You can say what you like about Harper, but in this case Trudeau’s facts were inconveniently wrong.

It was, after all, Harper as prime minister who famously apologized in the House in June 2008 on behalf of Canadian governments for the historic scandal of residential schools separating Indigenous children from their families.

In the presence of regalia-clad chiefs sitting in the bipartisan aisle of the House, Harper declared: “The Government of Canada sincerely apologizes and asks the forgiveness of the Aboriginal peoples of this country for failing them so profoundly. We are sorry.”

He then appointed the landmark Truth and Reconciliation Commission, which submitted its 94 recommendations just months before his defeat in 2015. Perry Bellegarde, by then National Chief of the Assembly of First Nations, took Harper to task for failing to endorse, much less implement, the TRC report.

Even so, Bellegarde graciously referred back to Harper’s 2008 speech as “a shining moment.”

Everyone knows that attacking Harper during the four years after he left office, then running against him in the 2019 election, worked well for the Liberals.

But there’s a time, such as the one the other day, when it’s not only bad form, but beyond the bounds of political convention. There is a rule of collegiality that a sitting prime minister does not attack his predecessor, especially one he has defeated in an election.
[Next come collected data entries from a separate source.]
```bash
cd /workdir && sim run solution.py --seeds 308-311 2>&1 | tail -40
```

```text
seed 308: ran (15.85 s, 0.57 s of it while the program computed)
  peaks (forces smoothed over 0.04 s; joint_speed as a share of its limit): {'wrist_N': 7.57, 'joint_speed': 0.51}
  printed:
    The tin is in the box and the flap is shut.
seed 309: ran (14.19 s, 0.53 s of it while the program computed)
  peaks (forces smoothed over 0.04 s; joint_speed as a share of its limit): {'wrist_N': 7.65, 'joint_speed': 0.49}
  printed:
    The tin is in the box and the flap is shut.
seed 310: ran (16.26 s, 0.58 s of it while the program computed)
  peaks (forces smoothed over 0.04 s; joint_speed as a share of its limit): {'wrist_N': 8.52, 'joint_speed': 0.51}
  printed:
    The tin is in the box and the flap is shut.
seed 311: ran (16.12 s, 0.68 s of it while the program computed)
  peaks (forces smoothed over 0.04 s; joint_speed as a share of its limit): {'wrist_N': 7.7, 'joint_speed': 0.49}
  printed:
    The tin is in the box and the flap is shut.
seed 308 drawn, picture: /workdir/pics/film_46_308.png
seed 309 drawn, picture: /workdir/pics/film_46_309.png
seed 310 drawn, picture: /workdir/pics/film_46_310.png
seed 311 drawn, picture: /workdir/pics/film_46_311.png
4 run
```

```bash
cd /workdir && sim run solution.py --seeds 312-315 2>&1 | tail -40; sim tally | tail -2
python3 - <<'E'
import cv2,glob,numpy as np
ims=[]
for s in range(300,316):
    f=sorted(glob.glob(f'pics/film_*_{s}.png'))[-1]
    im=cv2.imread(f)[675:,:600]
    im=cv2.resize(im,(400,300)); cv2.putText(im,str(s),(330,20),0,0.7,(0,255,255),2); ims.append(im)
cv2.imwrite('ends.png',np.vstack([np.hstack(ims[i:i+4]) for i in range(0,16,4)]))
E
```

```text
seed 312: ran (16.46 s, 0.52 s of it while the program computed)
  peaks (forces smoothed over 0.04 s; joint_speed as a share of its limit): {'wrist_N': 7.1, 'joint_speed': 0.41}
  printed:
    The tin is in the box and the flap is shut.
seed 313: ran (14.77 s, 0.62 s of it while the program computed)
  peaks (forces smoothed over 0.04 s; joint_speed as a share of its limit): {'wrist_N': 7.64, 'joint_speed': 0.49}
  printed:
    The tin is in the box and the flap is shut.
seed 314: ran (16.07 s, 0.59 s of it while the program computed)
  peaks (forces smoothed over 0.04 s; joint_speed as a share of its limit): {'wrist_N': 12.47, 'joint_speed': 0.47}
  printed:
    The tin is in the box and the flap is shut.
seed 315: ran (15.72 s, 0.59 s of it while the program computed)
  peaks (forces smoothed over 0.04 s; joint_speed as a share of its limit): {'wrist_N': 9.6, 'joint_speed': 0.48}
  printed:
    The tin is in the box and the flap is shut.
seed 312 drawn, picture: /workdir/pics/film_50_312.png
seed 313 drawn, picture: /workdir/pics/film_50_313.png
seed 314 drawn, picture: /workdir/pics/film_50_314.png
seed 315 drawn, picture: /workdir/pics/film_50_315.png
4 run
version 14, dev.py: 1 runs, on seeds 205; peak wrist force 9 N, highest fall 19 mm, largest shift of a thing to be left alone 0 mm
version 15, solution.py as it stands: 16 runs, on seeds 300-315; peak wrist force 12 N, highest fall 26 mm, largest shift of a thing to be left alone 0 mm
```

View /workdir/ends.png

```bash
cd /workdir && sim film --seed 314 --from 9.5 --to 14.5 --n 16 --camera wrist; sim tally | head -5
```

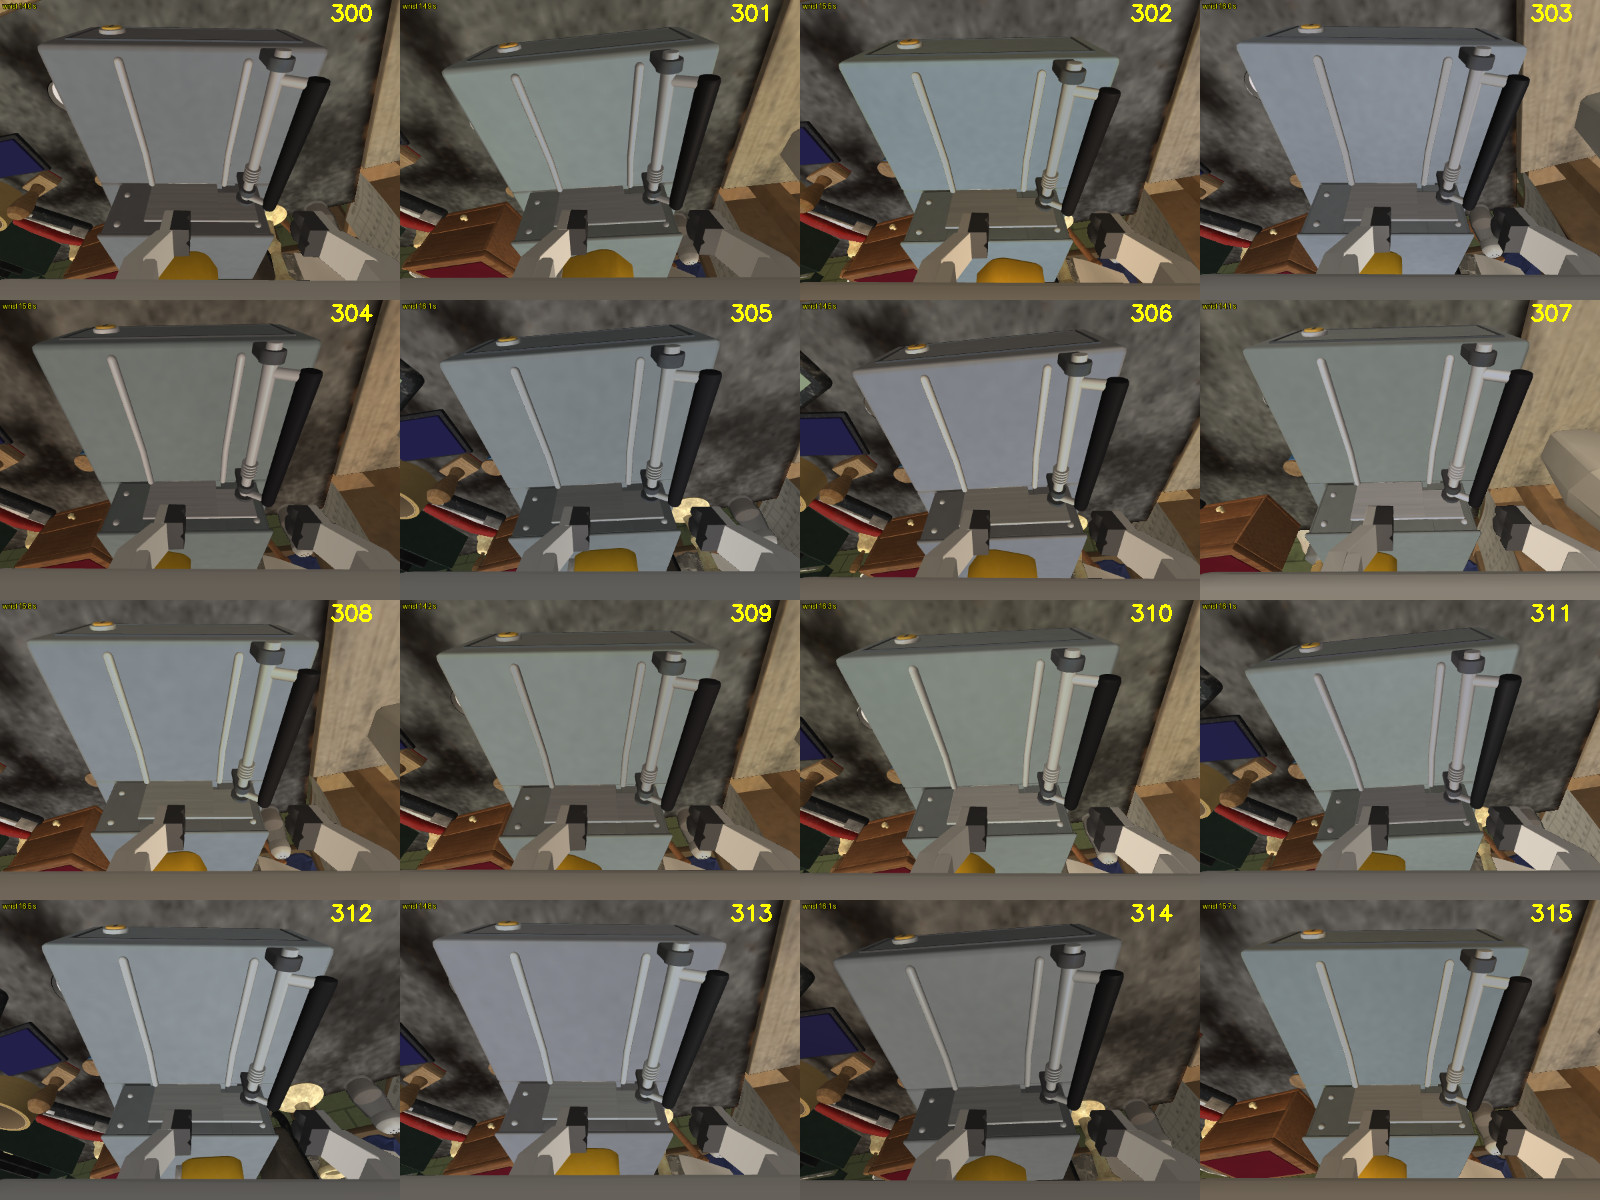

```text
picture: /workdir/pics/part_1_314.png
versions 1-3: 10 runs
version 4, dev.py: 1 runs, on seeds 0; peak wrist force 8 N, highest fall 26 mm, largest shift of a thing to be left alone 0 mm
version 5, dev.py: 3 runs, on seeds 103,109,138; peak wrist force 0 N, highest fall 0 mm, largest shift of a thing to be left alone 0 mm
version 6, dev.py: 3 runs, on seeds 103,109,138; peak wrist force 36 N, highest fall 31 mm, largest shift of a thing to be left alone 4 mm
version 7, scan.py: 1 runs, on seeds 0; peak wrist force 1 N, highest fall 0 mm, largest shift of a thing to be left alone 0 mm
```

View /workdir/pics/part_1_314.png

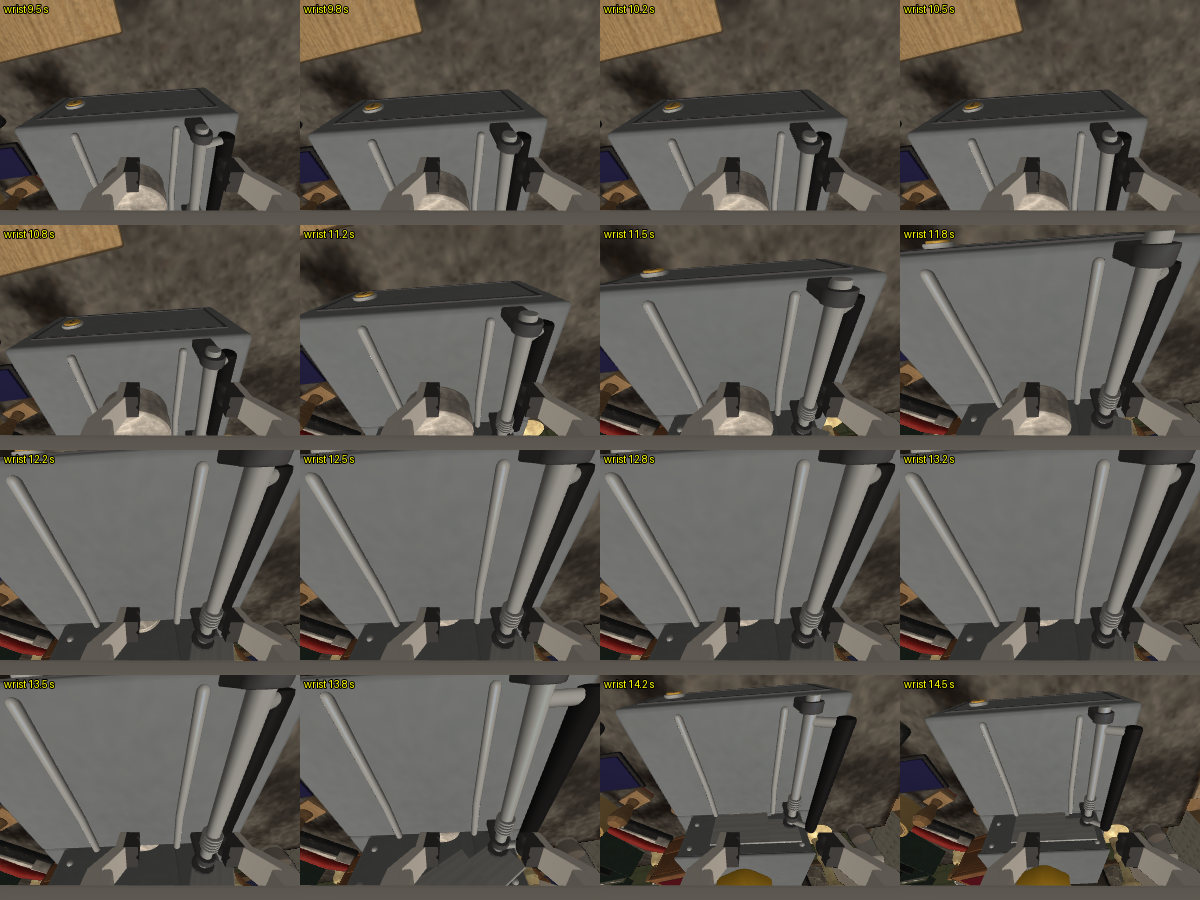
Trudeau can reflect on this any time he walks by the portraits of former PMs hanging in the foyer and members’ lobby of the new House premises in the West Block.

They all had defining moments as leaders, which the present crisis could still prove to be for Trudeau. Only the PM can lead the country out of the economic crisis and cultural divide in which it finds itself.

In the dispute over the $6.6 billion natural gas pipeline project in northern British Columbia, the divided home team are the Wet’suwet’en hereditary chiefs who oppose it, and the elected councils and hereditary chiefs who support it. The dissident chiefs say they won’t talk to anyone but Trudeau, and not until the RCMP withdraws from the area.

Meanwhile, they won’t even give his ministers a meeting, and have travelled to eastern Ontario to thank the Mohawks who are blockading commercial CN service and VIA passenger trains.  Supply chains are being broken, people can’t get to where they’re going, while 450 CN workers and 1,000 VIA employees have been temporarily been laid off.  Canada is a trading nation whose reputation as a reliable partner is at stake, and is now rationing propane for home heating to its own people in Atlantic Canada in the dead of winter.

There’s a time for talk, and a time for leadership, on both sides, And we’re there now.

It’s an interesting and possibly historic coincidence that on the same day Trudeau’s leadership in the House was so weak, Quebec Premier François Legault met with Abel Bosum, Grand Chief of the Grand Council of the Cree, to sign a new $4.7 billion agreement for the further economic development of Cree territory in northern Quebec, notably new rail connections to bring Cree products such as lithium from mines to markets. “The vision for this program came from us,” Chief Bosum said at the signing ceremony. “It represents our vision of sustainable development,” and is a “model of nation-to-nation governance.”

The Cree of northern Quebec are one of Canada’s Aboriginal social and economic success stories, dating from Chief Billy Diamond, then in his 20s, signing the James Bay Northern Quebec  Agreement with Robert Bourassa in the fall of 1975.

It was an historic moment that enabled Bourassa to build his “Project of the Century”, the great hydro-electric dams of James Bay, with the Cree as partners rather than opponents. Diamond himself became a business leader who founded and owned Air Creebec. And the Cree entrepreneurial spirit flourishes to this day.

No one who was there in the premier’s Montreal office for the signing ceremony that day will ever forget it, and the sense they were witnessing an historic moment.

Succeeding generations have the vision and statesmanship of two leaders, Billy Diamond and Robert Bourassa, to thank for that.

L. Ian MacDonald is Editor and Publisher of Policy Magazine.